In this example, IP 10.1.2.1 might belong to EP B with MAC 0000.1001.0102. However, an EP X with MAC 0000.1001.9999 is also sourcing traffic with IP 10.1.2.1 due to a mis-config or perhaps IP spoofing.
The Enhanced Endpoint Tracker shows when and where IP 10.1.2.1 was learned. As shown in the previous screenshot, 10.1.2.1 is flapping between two endpoints with MAC 0000.1001.0102 (expected) and 0000.1001.9999 (not expected). This causes a reachability issue towards IP 10.1.2.1 because when it is learned on the wrong MAC address, the packet is be sent to a wrong device via the wrong interface. To resolve this, take steps to prevent the unexpected VM from sourcing traffic with an inappropriate IP address.
This example shows endpoint flapping due to an inappropriate configuration.
When a server or VM is connected to ACI leaf nodes via two interfaces without a VPC, the server needs to use Active/Standby NIC teaming. Otherwise, the packets are load balanced to both uplinks and it would look as if the endpoints are flapping between two interfaces from the ACI leaf switch perspective. In this case, Active/Standby or equivalent NIC teaming mode is required or just use a VPC on the ACI side.
This chapter describes how to check major counters related to ingress interface drop.
On Nexus 9000 switches running in ACI mode, there are three major hardware counters on the ACI for ingress interface drops.
Major reasons for drops are:
Forward drops are essentially packets dropped for a valid known reason. They can generally be ignored and do not cause performance penalties, unlike real data traffic drops.
When the switch receives an invalid frame, it is dropped as an error. Examples of this include frames with FCS or CRC errors. See the later section "CRC — FCS — cut-through switching" for more details.
When a switch receives a frame, and there are no buffers available for either ingress or egress, the frame is dropped with 'Buffer'. This typically hints at congestion somewhere in the network.
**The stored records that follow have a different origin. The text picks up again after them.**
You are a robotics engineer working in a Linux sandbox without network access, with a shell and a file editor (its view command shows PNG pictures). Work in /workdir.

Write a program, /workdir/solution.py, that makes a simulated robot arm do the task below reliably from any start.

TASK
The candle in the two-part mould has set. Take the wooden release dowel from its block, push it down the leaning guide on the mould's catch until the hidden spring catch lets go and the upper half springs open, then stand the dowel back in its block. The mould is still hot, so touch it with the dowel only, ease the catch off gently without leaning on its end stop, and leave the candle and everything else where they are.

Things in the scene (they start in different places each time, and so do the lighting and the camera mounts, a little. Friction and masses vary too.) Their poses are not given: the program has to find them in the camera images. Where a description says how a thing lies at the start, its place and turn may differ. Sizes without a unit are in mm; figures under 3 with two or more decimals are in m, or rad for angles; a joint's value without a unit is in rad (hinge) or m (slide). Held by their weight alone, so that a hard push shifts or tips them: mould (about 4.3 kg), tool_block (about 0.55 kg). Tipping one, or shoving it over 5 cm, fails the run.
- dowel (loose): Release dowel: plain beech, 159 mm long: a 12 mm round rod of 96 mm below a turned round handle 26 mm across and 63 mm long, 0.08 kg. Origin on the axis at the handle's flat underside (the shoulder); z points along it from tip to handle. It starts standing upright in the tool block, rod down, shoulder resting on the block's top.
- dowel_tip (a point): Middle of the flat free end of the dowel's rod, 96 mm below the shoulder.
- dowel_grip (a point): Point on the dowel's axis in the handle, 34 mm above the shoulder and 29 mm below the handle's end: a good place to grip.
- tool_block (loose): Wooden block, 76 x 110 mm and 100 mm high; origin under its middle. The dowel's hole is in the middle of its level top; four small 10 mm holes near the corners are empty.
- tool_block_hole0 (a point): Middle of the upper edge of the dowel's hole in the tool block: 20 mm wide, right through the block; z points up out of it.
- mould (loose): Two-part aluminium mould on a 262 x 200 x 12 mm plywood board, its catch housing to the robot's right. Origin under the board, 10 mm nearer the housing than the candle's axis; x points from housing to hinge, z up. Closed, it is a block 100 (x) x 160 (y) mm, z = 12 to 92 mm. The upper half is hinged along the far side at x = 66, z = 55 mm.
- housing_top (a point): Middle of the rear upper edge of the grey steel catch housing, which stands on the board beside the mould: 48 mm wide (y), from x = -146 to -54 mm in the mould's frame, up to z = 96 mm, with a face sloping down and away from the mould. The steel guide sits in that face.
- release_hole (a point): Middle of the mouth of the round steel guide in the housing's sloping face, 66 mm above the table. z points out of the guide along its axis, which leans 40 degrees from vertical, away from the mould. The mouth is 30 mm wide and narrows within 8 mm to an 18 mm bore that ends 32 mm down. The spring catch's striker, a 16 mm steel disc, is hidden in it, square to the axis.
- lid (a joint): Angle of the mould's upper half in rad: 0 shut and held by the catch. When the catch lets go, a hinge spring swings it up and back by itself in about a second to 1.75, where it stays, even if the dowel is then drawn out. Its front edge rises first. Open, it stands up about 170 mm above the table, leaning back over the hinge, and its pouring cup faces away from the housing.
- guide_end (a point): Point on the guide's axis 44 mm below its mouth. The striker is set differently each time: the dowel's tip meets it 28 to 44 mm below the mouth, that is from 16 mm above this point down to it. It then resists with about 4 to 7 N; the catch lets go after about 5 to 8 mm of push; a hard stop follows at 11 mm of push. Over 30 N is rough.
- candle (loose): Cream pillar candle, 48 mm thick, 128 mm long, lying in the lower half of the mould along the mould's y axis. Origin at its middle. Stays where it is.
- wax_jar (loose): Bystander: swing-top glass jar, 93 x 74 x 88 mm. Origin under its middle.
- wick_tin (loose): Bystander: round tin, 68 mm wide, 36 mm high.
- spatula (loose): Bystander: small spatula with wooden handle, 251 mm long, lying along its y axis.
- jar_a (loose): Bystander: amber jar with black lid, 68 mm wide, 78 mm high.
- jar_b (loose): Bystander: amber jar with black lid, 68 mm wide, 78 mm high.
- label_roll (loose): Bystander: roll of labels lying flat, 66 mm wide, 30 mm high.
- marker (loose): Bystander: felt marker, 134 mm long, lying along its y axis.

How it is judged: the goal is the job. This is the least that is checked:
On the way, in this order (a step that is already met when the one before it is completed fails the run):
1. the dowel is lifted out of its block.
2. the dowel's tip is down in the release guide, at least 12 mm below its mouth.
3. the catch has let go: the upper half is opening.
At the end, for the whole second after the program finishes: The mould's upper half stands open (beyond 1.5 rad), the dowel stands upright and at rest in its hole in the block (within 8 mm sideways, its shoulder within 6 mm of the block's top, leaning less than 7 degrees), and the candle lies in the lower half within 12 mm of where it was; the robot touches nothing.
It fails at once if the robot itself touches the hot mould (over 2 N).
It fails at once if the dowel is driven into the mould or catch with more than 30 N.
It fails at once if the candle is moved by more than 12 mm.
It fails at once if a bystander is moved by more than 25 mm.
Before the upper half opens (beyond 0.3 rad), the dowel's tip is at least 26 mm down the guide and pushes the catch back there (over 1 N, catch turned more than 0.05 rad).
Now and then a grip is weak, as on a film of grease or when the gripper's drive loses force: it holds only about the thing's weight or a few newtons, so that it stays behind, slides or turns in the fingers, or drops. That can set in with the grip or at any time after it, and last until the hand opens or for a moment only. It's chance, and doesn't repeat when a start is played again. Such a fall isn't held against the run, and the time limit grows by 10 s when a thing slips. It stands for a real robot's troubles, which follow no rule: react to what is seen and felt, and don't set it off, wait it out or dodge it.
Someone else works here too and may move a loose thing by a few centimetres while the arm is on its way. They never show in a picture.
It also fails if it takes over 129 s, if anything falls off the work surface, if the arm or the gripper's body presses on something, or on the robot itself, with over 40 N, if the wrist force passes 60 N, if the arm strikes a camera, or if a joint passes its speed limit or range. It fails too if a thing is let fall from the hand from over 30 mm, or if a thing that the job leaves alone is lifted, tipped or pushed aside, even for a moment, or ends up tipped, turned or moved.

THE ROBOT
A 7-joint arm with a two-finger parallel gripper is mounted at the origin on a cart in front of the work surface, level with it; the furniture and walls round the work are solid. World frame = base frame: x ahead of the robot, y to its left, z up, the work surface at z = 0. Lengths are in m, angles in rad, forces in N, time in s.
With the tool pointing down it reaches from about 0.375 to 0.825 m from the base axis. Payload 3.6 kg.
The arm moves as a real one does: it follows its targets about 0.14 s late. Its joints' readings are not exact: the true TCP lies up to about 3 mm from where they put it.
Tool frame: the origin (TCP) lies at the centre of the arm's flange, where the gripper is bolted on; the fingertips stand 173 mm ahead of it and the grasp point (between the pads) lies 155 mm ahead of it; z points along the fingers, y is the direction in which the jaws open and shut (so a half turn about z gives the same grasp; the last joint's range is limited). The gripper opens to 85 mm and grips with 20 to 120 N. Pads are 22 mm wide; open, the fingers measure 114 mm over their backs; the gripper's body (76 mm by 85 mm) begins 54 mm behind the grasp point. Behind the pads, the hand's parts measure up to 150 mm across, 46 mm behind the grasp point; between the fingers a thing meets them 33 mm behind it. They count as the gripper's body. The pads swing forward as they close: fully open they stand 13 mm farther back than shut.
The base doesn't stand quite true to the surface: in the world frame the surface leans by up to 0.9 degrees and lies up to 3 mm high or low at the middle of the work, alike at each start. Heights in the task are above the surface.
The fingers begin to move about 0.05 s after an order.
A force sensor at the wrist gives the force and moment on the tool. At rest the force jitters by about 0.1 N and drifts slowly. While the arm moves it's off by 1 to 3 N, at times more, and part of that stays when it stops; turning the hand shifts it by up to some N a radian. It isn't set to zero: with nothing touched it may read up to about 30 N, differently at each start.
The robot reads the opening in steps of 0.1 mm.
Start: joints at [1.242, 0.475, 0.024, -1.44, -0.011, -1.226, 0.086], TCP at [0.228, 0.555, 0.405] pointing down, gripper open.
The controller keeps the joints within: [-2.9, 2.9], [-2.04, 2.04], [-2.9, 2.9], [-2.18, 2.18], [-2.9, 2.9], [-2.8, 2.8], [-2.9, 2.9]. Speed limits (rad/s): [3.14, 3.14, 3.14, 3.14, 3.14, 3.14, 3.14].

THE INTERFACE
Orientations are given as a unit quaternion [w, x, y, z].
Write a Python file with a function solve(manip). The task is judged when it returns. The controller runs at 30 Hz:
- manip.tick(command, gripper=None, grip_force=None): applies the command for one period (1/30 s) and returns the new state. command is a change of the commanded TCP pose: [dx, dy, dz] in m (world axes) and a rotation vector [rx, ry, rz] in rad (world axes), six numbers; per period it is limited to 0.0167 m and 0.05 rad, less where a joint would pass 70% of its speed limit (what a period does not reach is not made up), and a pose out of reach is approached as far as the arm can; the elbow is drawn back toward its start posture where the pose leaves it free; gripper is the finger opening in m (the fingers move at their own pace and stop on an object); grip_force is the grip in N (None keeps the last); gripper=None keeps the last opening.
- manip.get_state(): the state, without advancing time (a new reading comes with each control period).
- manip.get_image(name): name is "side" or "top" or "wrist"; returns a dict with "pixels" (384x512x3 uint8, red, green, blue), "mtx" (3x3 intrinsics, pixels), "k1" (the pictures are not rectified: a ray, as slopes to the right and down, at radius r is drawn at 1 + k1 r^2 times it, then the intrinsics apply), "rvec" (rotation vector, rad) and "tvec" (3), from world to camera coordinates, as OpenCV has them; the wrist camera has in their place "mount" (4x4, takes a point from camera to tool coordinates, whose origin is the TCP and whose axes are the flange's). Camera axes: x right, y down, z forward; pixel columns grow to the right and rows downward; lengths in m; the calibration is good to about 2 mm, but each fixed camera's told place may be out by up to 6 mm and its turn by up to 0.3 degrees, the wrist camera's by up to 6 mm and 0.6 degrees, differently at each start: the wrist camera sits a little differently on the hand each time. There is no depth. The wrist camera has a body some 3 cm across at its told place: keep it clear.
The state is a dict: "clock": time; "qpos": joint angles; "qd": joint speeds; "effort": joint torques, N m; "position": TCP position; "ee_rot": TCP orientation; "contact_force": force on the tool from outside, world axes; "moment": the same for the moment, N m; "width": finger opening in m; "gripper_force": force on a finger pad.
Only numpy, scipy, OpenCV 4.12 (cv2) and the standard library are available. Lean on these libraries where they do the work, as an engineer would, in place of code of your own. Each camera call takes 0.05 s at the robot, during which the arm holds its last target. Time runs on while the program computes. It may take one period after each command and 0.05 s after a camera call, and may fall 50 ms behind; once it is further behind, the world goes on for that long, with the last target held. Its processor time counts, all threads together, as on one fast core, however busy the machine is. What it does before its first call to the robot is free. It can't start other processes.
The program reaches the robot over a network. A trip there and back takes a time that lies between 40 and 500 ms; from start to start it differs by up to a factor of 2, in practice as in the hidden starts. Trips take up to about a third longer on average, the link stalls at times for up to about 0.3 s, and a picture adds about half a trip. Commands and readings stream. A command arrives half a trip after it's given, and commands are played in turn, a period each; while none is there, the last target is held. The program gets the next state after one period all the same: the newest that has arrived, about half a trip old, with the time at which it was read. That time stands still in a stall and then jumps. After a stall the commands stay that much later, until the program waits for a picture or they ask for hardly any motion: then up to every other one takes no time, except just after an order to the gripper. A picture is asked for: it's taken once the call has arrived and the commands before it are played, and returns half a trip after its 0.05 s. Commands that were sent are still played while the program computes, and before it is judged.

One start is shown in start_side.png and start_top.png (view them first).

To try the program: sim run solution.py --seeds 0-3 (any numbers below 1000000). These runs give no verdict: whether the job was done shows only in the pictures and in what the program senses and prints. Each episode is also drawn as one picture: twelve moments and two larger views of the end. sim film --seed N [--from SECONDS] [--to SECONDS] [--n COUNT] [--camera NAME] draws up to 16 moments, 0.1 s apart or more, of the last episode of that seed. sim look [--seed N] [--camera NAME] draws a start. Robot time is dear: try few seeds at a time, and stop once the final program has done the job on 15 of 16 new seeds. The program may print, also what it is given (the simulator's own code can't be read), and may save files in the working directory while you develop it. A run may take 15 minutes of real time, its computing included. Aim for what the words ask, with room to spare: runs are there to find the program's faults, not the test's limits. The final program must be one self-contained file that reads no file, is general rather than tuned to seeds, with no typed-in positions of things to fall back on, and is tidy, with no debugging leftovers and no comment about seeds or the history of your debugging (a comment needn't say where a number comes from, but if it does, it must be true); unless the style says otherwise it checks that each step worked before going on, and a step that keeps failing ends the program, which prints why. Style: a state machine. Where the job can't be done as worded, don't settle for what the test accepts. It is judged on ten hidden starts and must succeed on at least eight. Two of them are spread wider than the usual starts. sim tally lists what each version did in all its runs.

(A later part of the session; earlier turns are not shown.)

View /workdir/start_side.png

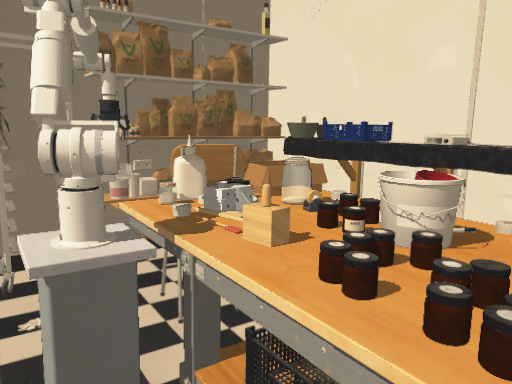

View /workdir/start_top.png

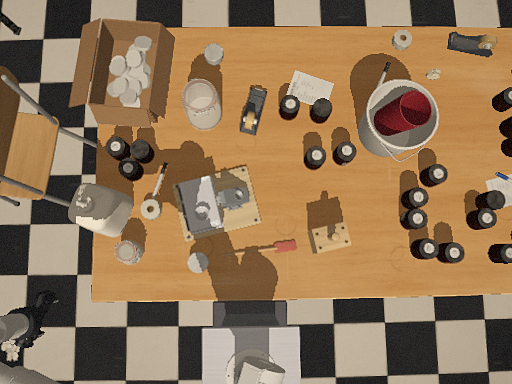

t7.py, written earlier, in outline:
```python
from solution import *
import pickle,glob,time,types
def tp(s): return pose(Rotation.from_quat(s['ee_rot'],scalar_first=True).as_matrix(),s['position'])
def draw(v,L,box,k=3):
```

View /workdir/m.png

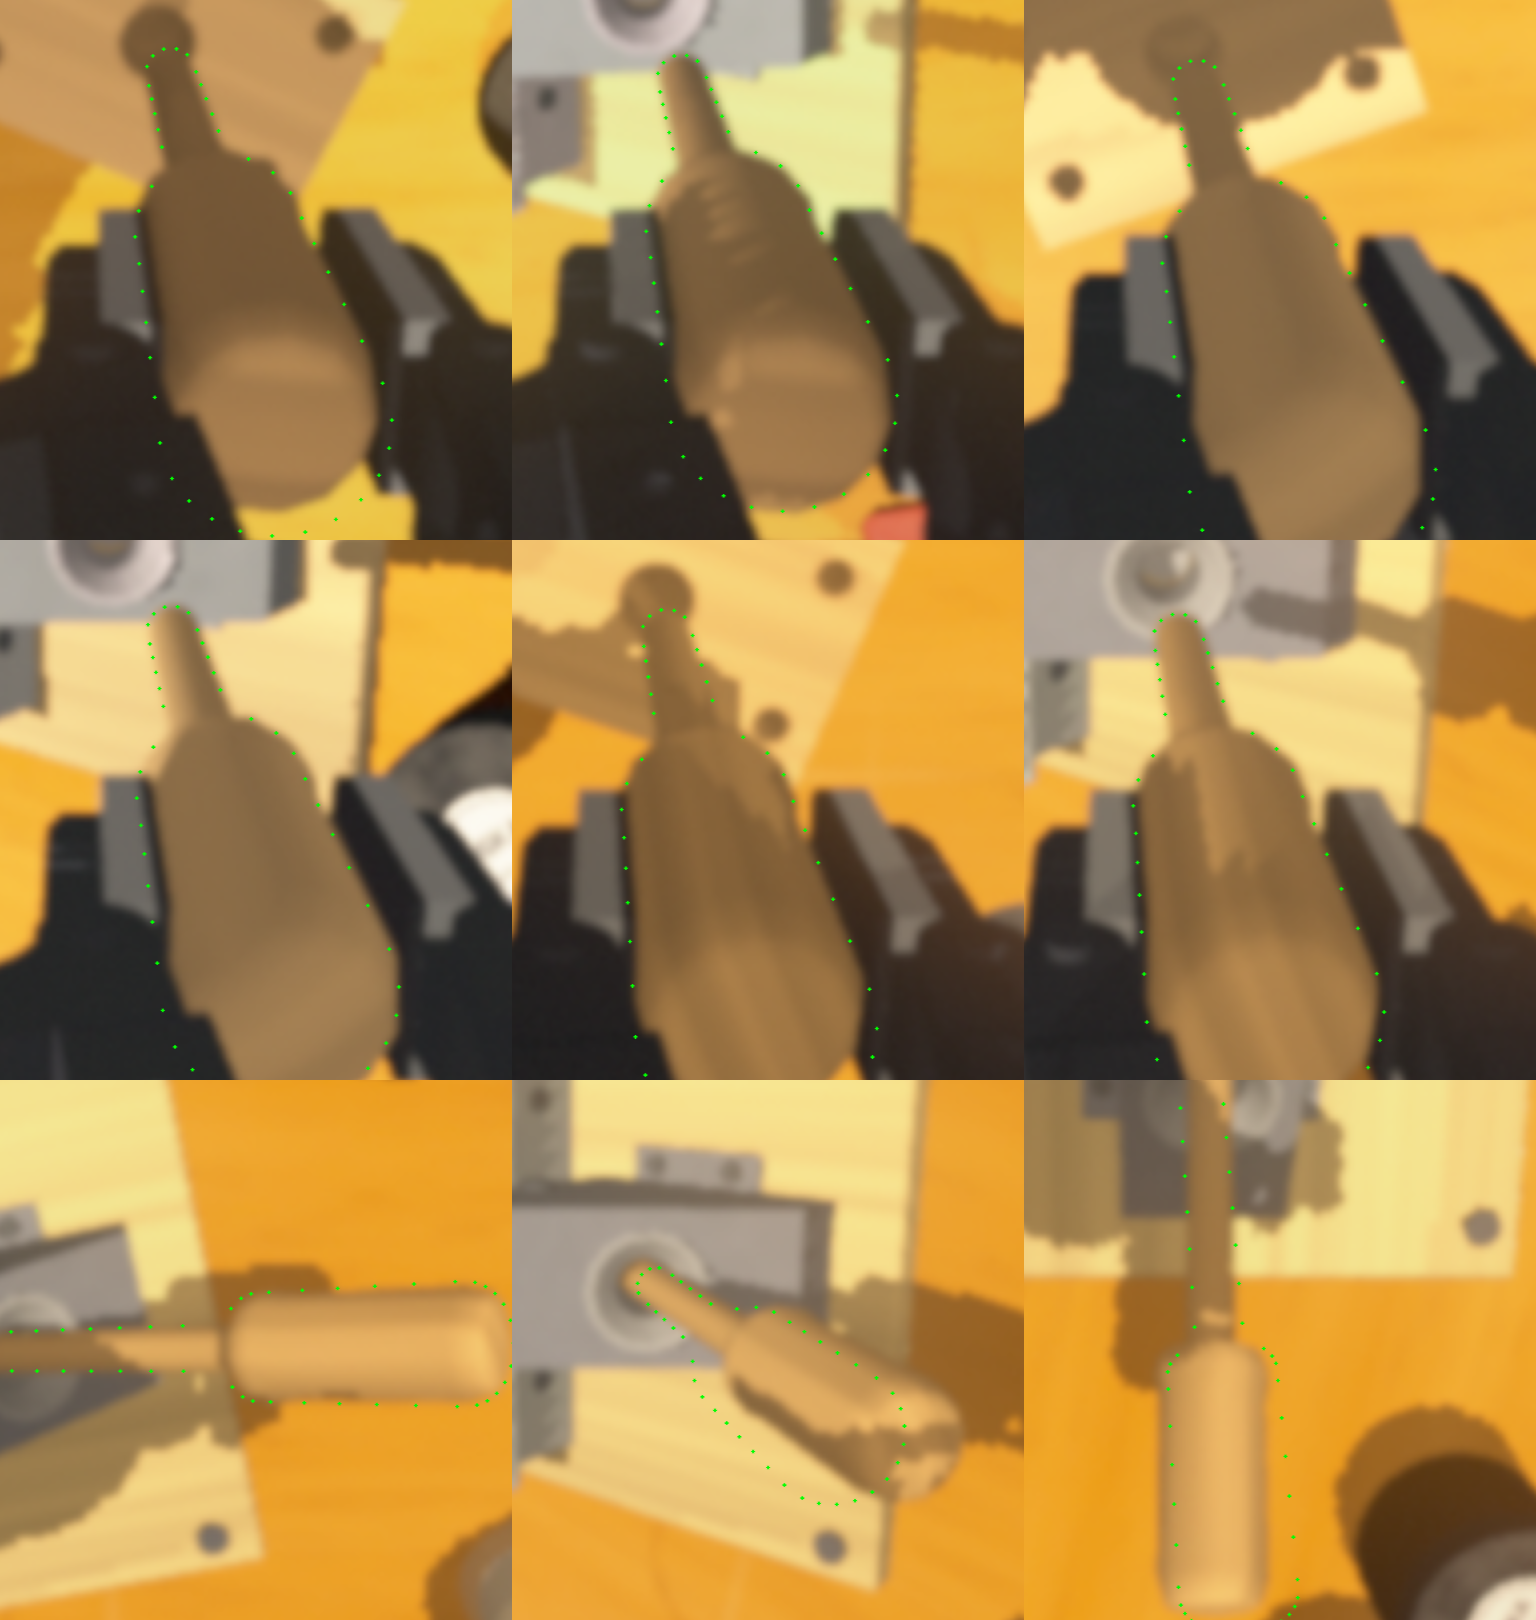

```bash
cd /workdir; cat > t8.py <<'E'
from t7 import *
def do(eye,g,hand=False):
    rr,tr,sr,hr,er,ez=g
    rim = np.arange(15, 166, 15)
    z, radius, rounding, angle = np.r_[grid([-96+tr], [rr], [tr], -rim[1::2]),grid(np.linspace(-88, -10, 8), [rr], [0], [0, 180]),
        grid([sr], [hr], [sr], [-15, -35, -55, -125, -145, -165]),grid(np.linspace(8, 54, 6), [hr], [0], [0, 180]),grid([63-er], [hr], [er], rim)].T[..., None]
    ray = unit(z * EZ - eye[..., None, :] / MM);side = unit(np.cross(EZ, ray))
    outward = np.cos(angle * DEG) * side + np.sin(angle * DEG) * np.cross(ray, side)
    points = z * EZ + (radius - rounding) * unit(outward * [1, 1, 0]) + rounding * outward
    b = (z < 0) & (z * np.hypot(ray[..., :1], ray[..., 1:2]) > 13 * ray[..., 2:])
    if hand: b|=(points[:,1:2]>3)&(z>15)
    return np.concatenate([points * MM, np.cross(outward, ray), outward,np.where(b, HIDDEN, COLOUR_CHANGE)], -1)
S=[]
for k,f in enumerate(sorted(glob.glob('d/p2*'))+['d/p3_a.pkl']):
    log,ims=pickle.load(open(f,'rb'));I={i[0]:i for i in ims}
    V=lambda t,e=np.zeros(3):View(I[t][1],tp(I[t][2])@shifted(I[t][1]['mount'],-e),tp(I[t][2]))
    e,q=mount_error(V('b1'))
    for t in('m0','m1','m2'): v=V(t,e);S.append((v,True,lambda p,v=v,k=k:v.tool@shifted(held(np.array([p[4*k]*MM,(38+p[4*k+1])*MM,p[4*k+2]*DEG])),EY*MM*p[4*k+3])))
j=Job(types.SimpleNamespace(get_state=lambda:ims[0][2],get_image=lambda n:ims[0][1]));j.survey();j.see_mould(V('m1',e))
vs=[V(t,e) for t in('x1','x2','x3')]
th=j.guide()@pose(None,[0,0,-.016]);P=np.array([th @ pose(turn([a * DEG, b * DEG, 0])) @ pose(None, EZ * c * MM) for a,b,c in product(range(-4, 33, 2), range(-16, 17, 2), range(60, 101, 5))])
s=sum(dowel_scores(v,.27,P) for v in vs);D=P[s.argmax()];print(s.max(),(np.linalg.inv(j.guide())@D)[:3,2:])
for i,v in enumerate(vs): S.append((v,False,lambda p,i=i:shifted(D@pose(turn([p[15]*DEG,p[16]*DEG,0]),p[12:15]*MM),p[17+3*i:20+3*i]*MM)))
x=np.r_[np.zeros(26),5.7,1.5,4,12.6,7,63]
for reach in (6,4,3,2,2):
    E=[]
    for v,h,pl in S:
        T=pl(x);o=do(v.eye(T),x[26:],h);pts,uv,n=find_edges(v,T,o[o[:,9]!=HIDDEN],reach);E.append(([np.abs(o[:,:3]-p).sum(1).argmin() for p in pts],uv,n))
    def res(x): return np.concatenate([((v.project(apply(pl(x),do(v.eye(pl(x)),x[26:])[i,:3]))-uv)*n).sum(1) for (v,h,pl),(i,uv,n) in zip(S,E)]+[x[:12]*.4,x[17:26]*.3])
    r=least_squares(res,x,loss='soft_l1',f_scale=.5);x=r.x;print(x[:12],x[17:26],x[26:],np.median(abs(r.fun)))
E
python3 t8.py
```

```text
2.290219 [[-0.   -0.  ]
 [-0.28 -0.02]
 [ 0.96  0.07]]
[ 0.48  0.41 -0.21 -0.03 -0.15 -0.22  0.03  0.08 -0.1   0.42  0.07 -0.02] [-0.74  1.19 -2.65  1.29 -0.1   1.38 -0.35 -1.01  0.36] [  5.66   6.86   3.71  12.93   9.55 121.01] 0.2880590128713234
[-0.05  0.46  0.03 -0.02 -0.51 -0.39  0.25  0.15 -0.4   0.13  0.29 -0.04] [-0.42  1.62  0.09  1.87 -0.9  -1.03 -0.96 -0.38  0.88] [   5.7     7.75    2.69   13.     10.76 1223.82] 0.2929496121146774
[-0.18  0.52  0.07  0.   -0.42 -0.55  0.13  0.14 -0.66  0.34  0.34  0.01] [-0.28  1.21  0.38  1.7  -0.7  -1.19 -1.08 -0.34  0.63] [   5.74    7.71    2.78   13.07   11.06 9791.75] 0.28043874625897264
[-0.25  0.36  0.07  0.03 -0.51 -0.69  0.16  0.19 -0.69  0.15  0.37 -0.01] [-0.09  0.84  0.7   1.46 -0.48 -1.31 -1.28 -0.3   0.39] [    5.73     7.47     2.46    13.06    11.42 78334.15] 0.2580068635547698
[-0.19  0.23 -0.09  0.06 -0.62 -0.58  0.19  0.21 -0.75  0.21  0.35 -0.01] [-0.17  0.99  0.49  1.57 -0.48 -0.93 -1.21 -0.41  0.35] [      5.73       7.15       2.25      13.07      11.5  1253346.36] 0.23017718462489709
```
The link that is showing the fault could be full, or the link containing the destination is congested.
Its worth noting that by leveraging the API and the object model, the user can quickly query the fabric for all instances of these drops (run these from an apic) -
# FCS Errors (non-stomped CRC errors)
moquery -c rmonDot3Stats -f 'rmon.Dot3Stats.fCSErrors>="1"' | egrep "dn|fCSErrors"
# FCS + Stomped CRC Errors
moquery -c rmonEtherStats -f 'rmon.EtherStats.cRCAlignErrors>="1"' | egrep "dn|cRCAlignErrors"
# Output Buffer Drops
moquery -c rmonEgrCounters -f 'rmon.EgrCounters.bufferdroppkts>="1"' | egrep "dn|bufferdroppkts"
# Output Errors
moquery -c rmonIfOut -f 'rmon.IfOut.errors>="1"' | egrep "dn|errors"
If faults are noted, or there is a need to check packet drops on interfaces using the CLI, the best way to do this is by viewing the platform counters in hardware. Not all counters are shown using 'show interface'. The three major drop reasons can only be viewed using the platform counters. In order to view these, perform these steps:
SSH to the leaf and run these commands. This example is for ethernet 1/31.
ACI-LEAF# vsh_lc
module-1# show platform internal counters port 31
Stats for port 31
(note: forward drops includes sup redirected packets too)
IF LPort Input Output
Packets Bytes Packets Bytes
eth-1/31 31 Total 400719 286628225 2302918 463380330
Unicast 306610 269471065 453831 40294786
Multicast 0 0 1849091 423087288
Flood 56783 8427482 0 0
Total Drops 37327 0
Buffer 0 0
Error 0 0
Forward 37327
LB 0
AFD RED 0
...
A fixed spine (N9K-C9332C and N9K-C9364C) can be checked using the same method as the leaf switches.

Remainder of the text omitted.